As for Gavin himself, he is arguably the coolest, most well made prosecutor the series has seen. Considering we got Miles Edgeworth and Godot in the Phoenix Wright trilogy, that is a pretty massive claim to make. Gavin is well-versed with the law and is very intelligent, letting him pose competent opposition to the player as you’d expect. However, his background in rock makes him a lot more interesting than the sum of his initial parts. Occasionally, he will play the air guitar loudly and elaborately before he refutes a point the player made. His general demeanor is very stern and serious, while also being playful and casual at the same time.

Sadly, “Apollo Justice: Ace Attorney” isn’t perfect. Let’s discuss what wasn’t so great.

Apollo Justice

Phoenix Wright was and continued to be an amazing character, during and beyond his trilogy. Phoenix received a ton of genuine characterization apart from his role as a defense attorney. He developed meaningful relationships with other characters, had enormous triumphs alongside seeing Phoenix at his absolute lowest and worst. Each individual game of the trilogy has a mountain of character development that makes him seem more and more fleshed out.

…Apollo doesn’t get any of this. He’s just a large, lifeless caricature who, at his best, is a knock-off Phoenix Wright. Apollo’s character isn’t really offensively terrible in any one sense, it’s just his character is devoid of any serious amount of depth or development as the game carries on. As such, tense moments in this game that would’ve had the player at the edge of their seat with Phoenix Wright feel less like a conjoined journey and more like we’re watching a movie.

Turnabout: Succession

This case could and should have been about a third of the length. It just drags and drags and drrrrraaaaaaaaagggggggssss on and on until things actually get interesting towards the very end. However, this case commits the crime of misleading the player. It spends all case long hyping up this “Jurist System” as some kind of a trailblazing new way to handle the law, hinting at a new mechanic or even an entirely new way to play the game as a whole. This is the one thing about this case that’s even remotely engaging until close to the end. Then, when it comes time to finally experience this Jurist System, it’s about five seconds of clicking one button or the other, and then future entries into the franchise essentially pretend it never happened.

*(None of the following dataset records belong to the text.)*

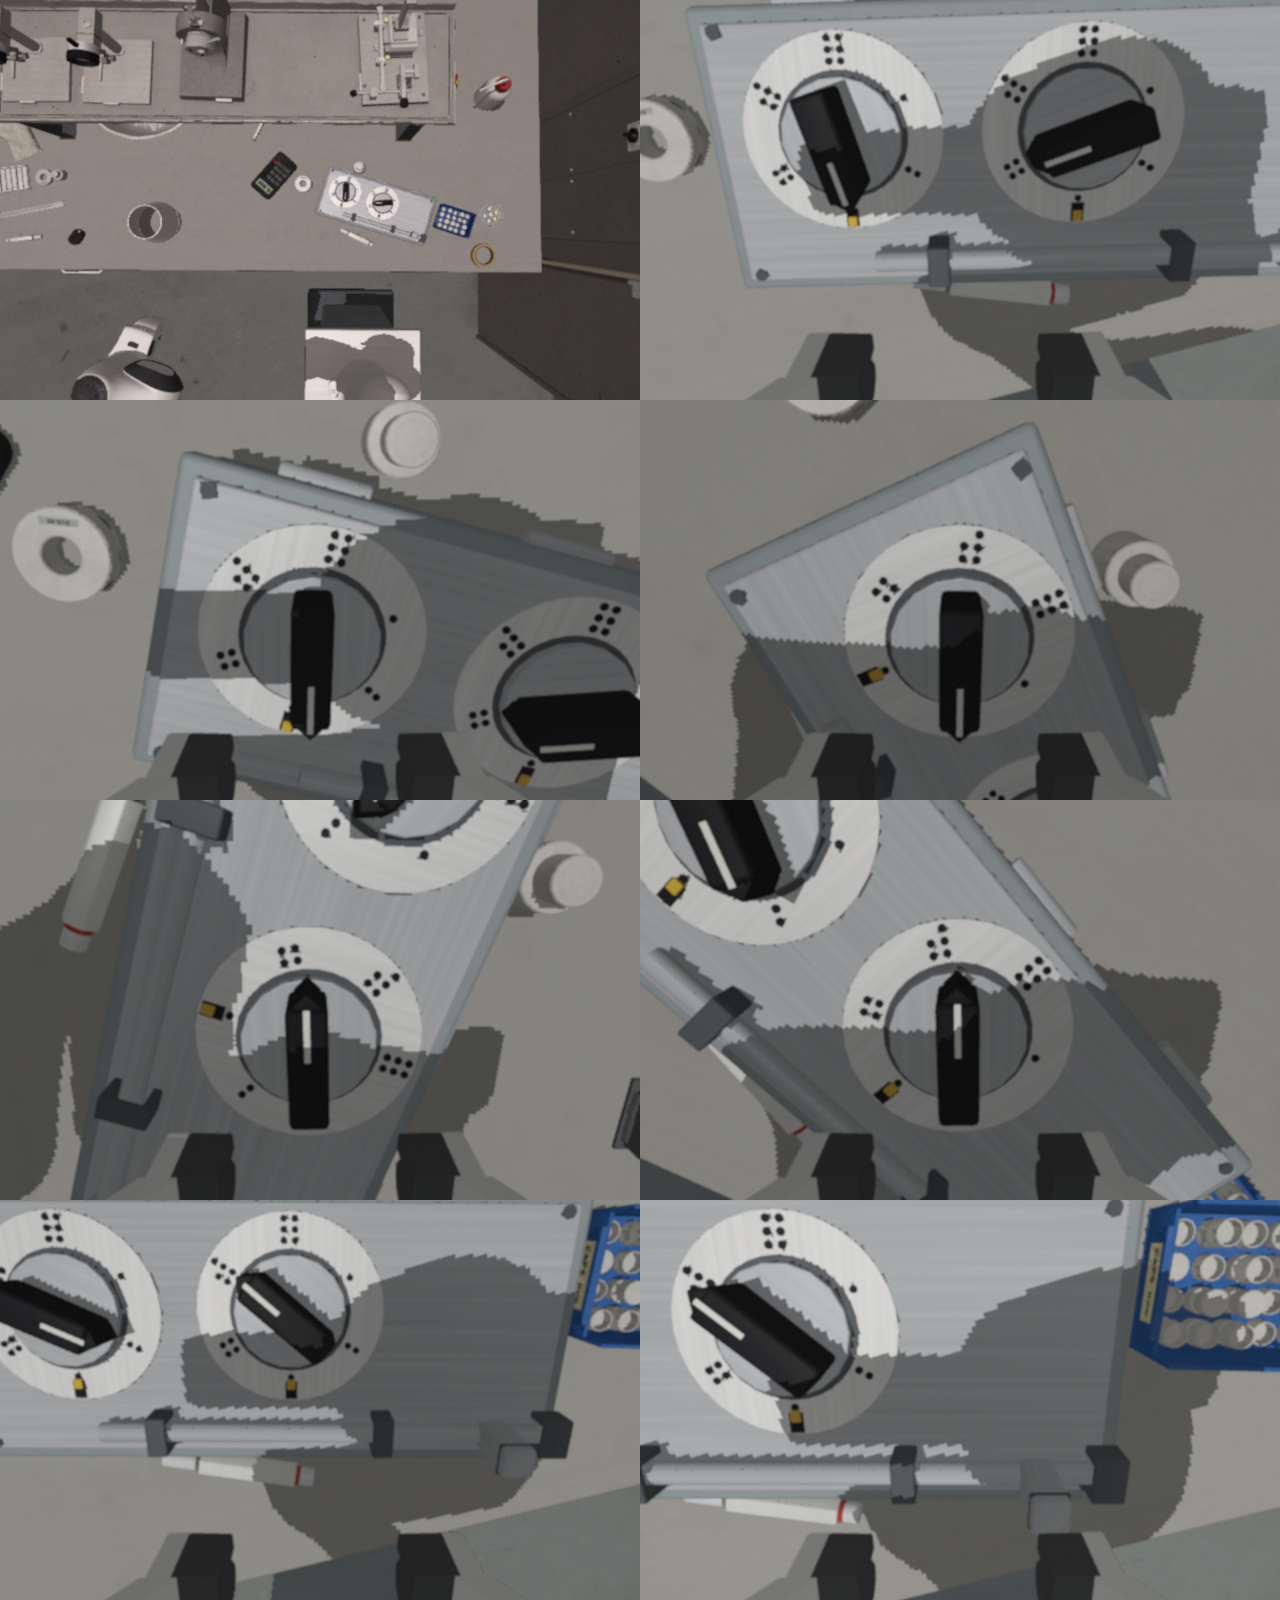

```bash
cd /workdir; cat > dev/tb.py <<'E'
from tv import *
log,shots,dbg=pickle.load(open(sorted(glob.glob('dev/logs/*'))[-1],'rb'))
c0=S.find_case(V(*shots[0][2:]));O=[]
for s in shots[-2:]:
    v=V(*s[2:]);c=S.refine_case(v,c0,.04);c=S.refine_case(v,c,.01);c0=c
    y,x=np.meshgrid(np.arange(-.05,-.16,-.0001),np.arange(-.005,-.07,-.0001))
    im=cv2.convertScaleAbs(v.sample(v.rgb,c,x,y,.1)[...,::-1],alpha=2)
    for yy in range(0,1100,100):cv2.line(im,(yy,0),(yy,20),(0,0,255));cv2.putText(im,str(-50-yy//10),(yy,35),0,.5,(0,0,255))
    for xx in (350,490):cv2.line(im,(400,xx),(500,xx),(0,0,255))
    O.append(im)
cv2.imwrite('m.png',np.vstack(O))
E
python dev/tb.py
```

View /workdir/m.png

This case felt like it was trying to set up cases in the future, only for the rug to be pulled out later. What was the point? Even if this case was a lot shorter, it would’ve been a real chore to play through. This is probably the only genuinely bad thing to come from this game as a whole.

Overall, this game was realistically not quite up to Phoenix Wright’s standard. Having said that, it’s still a really solid, engaging experience with much more user friendly mechanics that can make it friendlier to newer players. As a result, this InReview article finds the first Apollo Justice game…

Guilty!

…of being a perfectly solid game and gathering a B+ for a grade.